Guasave, Sin.- Sin titubear Adriana asegura cuando tienes un hijo que fue desaparecido no hay absolutamente nada que festejar el Día de Las Madres por el contrario es tal vez la fecha más dolorosa del año.
La integrante de la colectivo de búsqueda de Las Rastreadoras de El Fuerte extensión Guasave lamenta que mucha gente no alcanza a entender el sufrimiento que llevan por dentro al no saber nada de sus vástagos, si todavía viven o ya no y reciben críticas cuando este Día de Las Madres no puedan pasarlo como el resto de las progenitoras.
“Nosotras en realidad no tenemos nada que festejar porque nos faltan nuestros hijos entonces para que la gente haga conciencia de que nosotras en realidad no tenemos nada que festejar, mucha gente que nos critica, cómo no puedes estar en una reunión, si nos duele, desgraciadamente a la gente hasta que no les pasa entienden”, explicó.

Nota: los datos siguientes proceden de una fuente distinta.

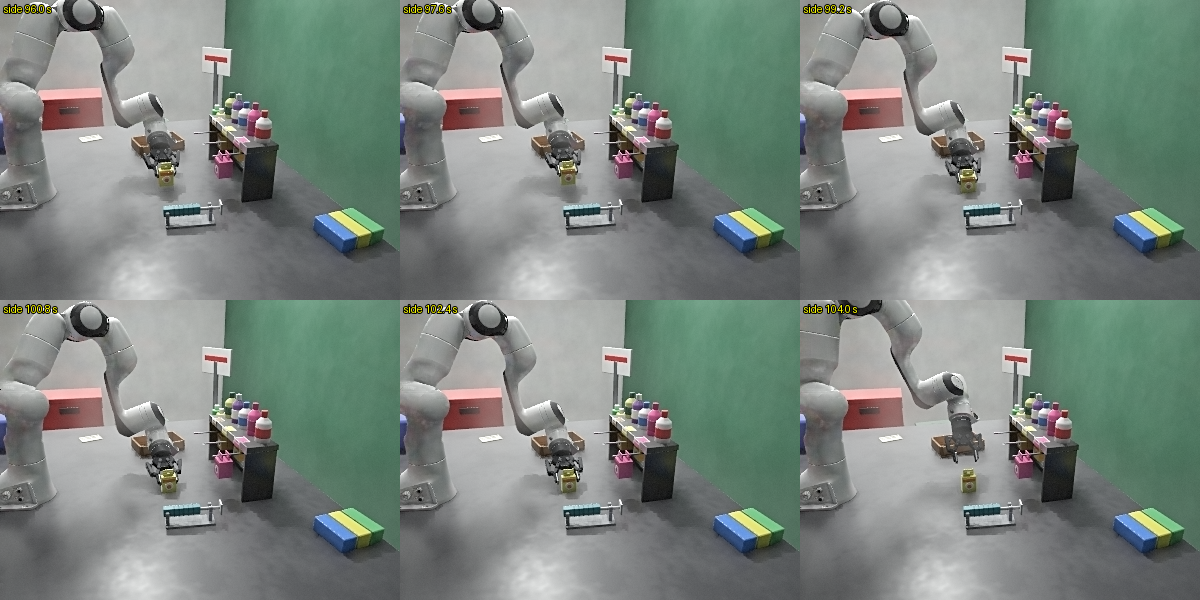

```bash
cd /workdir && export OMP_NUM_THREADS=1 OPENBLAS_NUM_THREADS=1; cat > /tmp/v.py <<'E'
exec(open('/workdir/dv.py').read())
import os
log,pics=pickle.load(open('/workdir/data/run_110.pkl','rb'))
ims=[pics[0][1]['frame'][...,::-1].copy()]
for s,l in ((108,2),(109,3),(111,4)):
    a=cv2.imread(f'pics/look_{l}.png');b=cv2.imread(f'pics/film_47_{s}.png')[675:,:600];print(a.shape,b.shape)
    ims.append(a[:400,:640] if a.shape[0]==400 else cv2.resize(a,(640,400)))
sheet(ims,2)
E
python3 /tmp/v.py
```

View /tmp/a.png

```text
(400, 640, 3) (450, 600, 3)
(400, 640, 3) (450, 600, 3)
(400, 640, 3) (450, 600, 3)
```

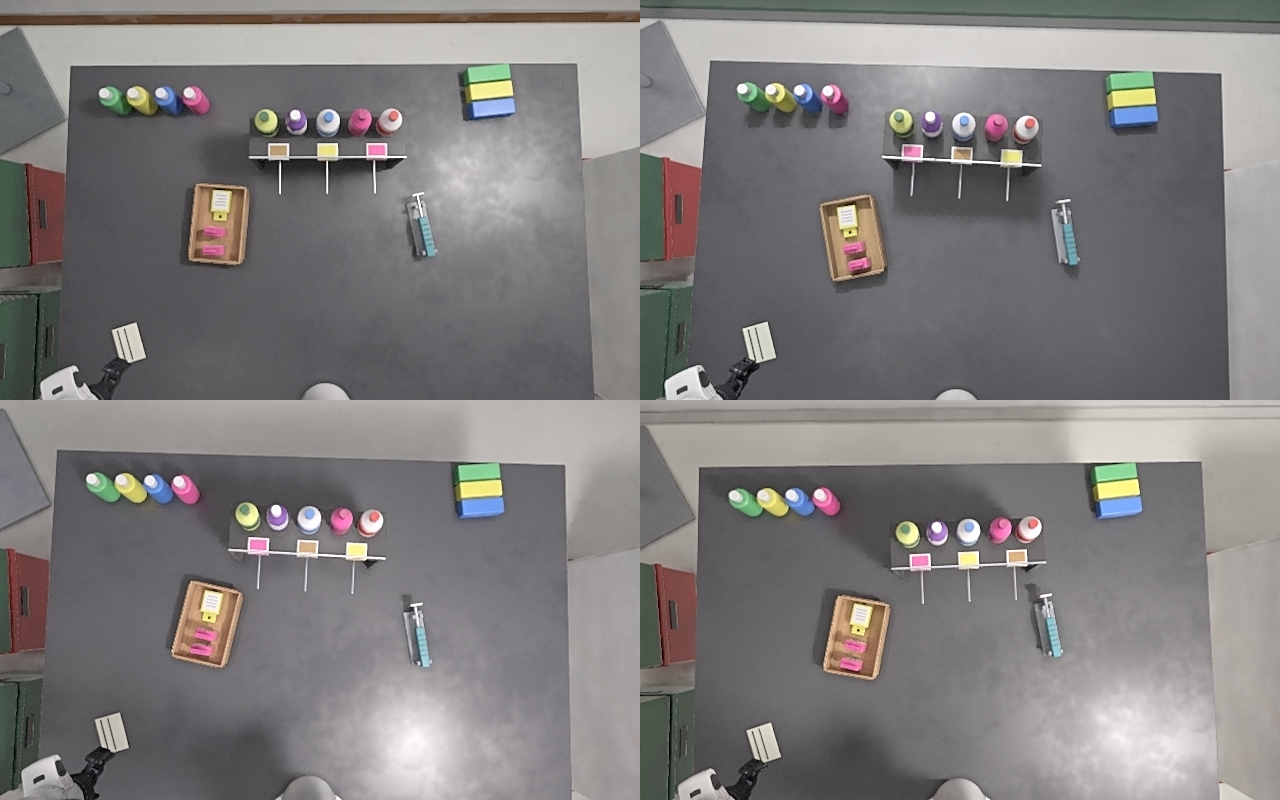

Este domingo en lugar de pasar un día de parabienes para las mujeres con hijos desaparecidos son tal vez las 24 horas más dolorosas del año pues mientras la mayoría se encuentra de festejo en ellas el sentimiento de no saber nada de sus “tesoros” se acrecienta más el 10 de mayo
La última vez que Adriana vio a su hijo Juan Antonio Villegas Villanueva fue el 27 de enero de 2016 cuando en ese entonces tenía 20 años y a partir de ese momento ha vivido el calvario de no saber que fue lo que le pasó, si sigue con vida y se encuentra en otro lado, pero la zozobra la tiene viviendo una penitencia que justo el Día de las Madres la siente más profunda, por eso asegura que no hay nada que festejar.
Ella y otro reducido número de integrantes de Las Rastreadoras extensión Guasave salieron unos pocos minutos a realizar una manifestación silenciosa en el crucero del bulevar 16 de Septiembre y la carretera Internacional México 15 a pesar de la contingencia sanitaria, pues quieren mover un poco las fibras de la gente y que se sensibilicen cuando menos un poco con su sufrimiento.
El año pasado el colectivo realizó una marcha silenciosa que culminó en las instalaciones de la Fiscalía General del Estado para exigir justicia y apoyo para encontrar a sus hijos desaparecidos, pero este año ni siquiera eso pudieron hacer por la emergencia del COVID-19.